1427 miles would seem, to many sailors, a relatively meagre distance. However, to make this immense journey on nothing more than a tricycle over dirt roads more than 100 years ago, is undeniably an astounding feat. Charles Edward Reade, a naval officer on leave in the 19th century, travelled across England on an old Victorian tricycle, and he recorded his adventures in his book of 1880, Nauticus on his Hobby Horse or the Adventures of a Sailor During a Tricycle Cruise of 1427 Miles. Written anonymously, Nauticus’ noble story has been almost completely forgotten, despite its witty depictions of Victorian England and the astonishing nature of his journey.
The book is an account of his journey through a number of the country’s most notable cities and towns, including Leeds, Portsmouth and Southampton. He also tells of his adventures in small market towns, including Oundle, which he passed through in order to visit his brother, The Revd Henry St John Reade, Headmaster of Oundle School.
The bicycle was first invented by a German engineer in 1817, and it was originally known as the ‘Dandy Horse’. It was not until 1885 that the first Chain Driven model was invented, and since then the bicycle has evolved very little.
The tricycle, however, was invented long before its two-wheeled descendent; another German engineer, Stephan Farffler, built the first trike in the mid-17th century to help disabled people like himself to move about with ease. It was certainly not created with the intention of long distance travel, although it seems to have been able to serve that purpose!

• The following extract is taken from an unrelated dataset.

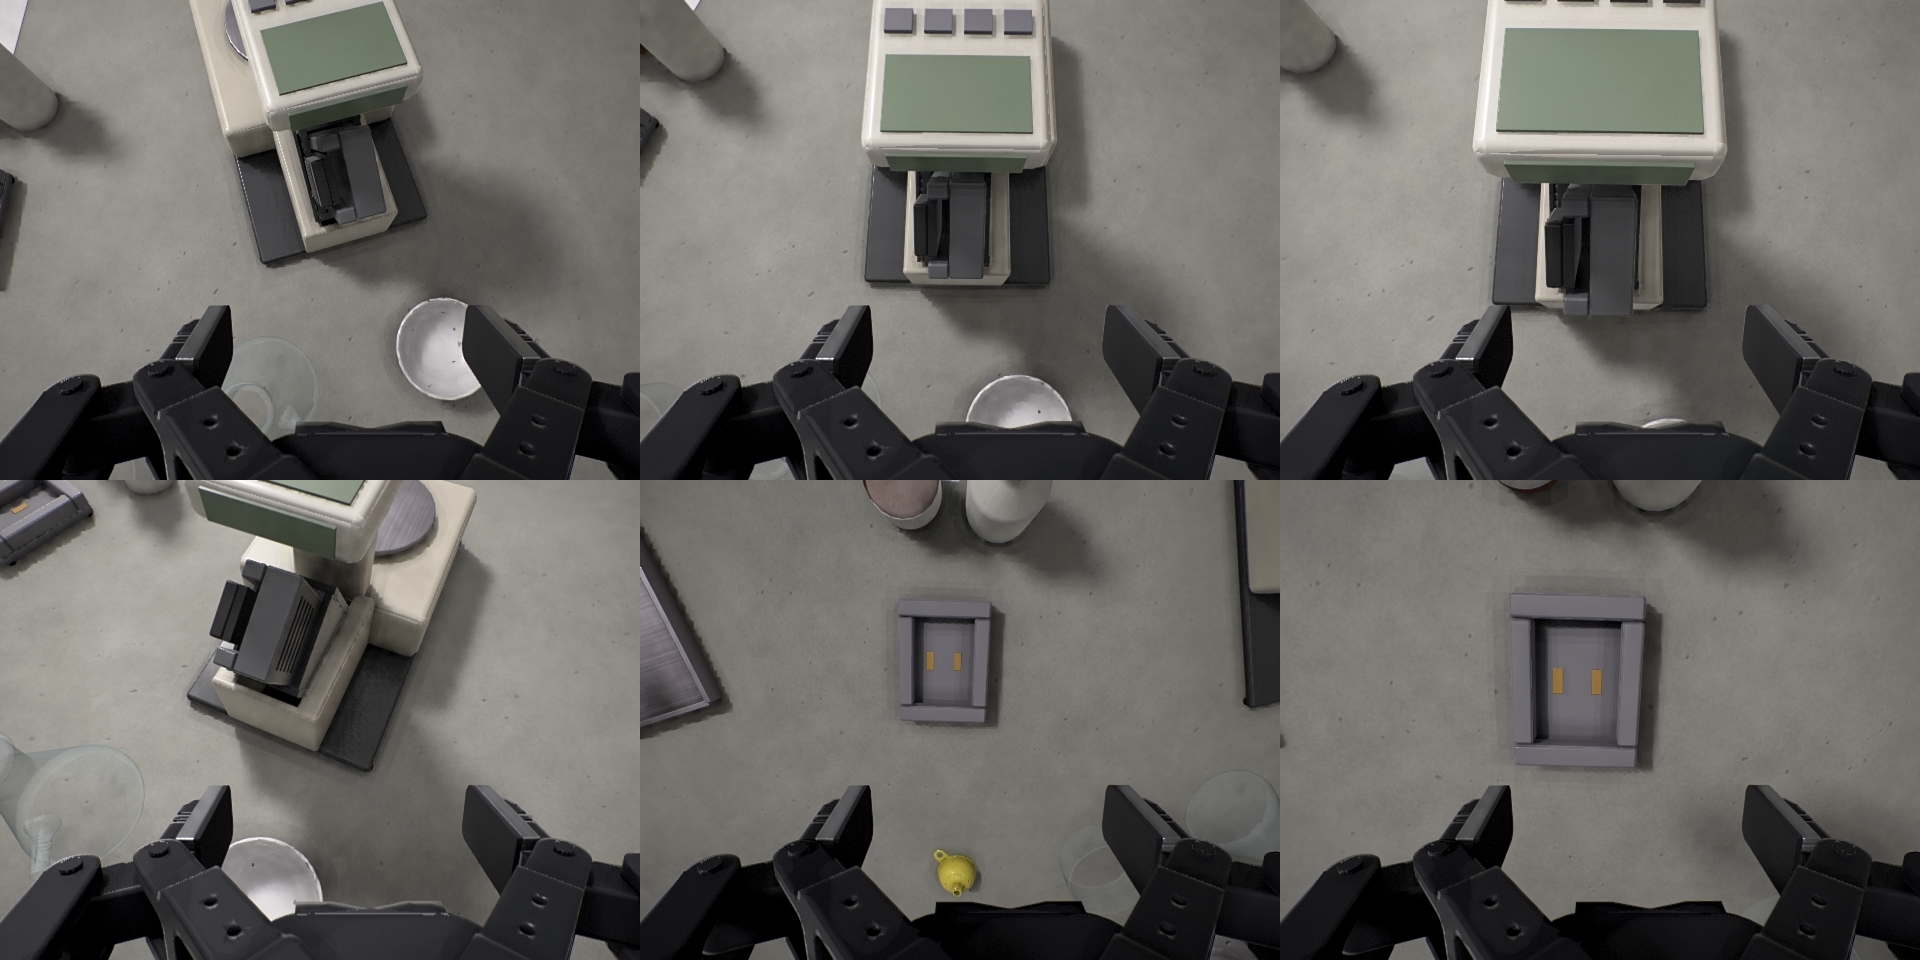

According to bikeradar.com, Reade rode a Coventry Machinists Cheylesmore Tricycle (as supplied to HRH The Prince of Wales), getting it repaired by local blacksmiths along the way.
Reade dedicates a chapter of his short book to his journey around Oundle, describing it as a “charming little town of nice old-fashioned houses and well-kept streets.” He also writes: “The church has a beautiful tower and spire in perfect harmony with one another” and he mentions there is a school which is “just getting its ‘name up’ ”.
Along the way he recounts a close encounter with a dog-cart, which he says was no more than a “postage stamp’s distance” away from his tricycle, nicknamed “Chummy”. He is indignant that the dog-cart, “driving rapidly”, is going at ten miles an hour.
While in the area he visits the ruins of Lord Winchelsea’s mansion at Kirby, which he describes as positively gone to ruin and overrun with all sorts of animals. He depicts the residents of Oundle picnicking at Kirby Hall, scribbling their names on the ruins, and even throwing rocks at the windows so that “there is scarcely a whole pane of glass left”. After this brief excursion, he tells of an unfriendly welcome at an unnamed local manor house. Visiting country houses to admire the art and architecture was common enough for local tourists in his time, and so Reade is outraged by the fact that he is not at first let in by a snooty footman.
Ioan Thomas told the Oundle Chronicle about the book, which he had noticed in a footnote in William Walker’s famous book on Oundle School’s history. Thomas was delighted to be able to consult a copy in the British Library, and described it as an “amazing, very humorous account”.
Reade’s cycling adventures did not end in England though. In 1883 he published Nauticus in Scotland – A tricycle Tour of 2,462 Miles, Including Skye and the West Coast, which was initially published in the Boys Own Paper.
Little is know about Reade. Born in Reading in 1842, he does not appear in any public record after that. His books remain the only record of his adventurous life.
The books can now be read online at archive.org, and are also available to buy print-on-demand.
With the Women’s Tour having passed through Oundle in May, it is interesting to know that cycling, or indeed tricycling, is by no means a recent news story in Oundle.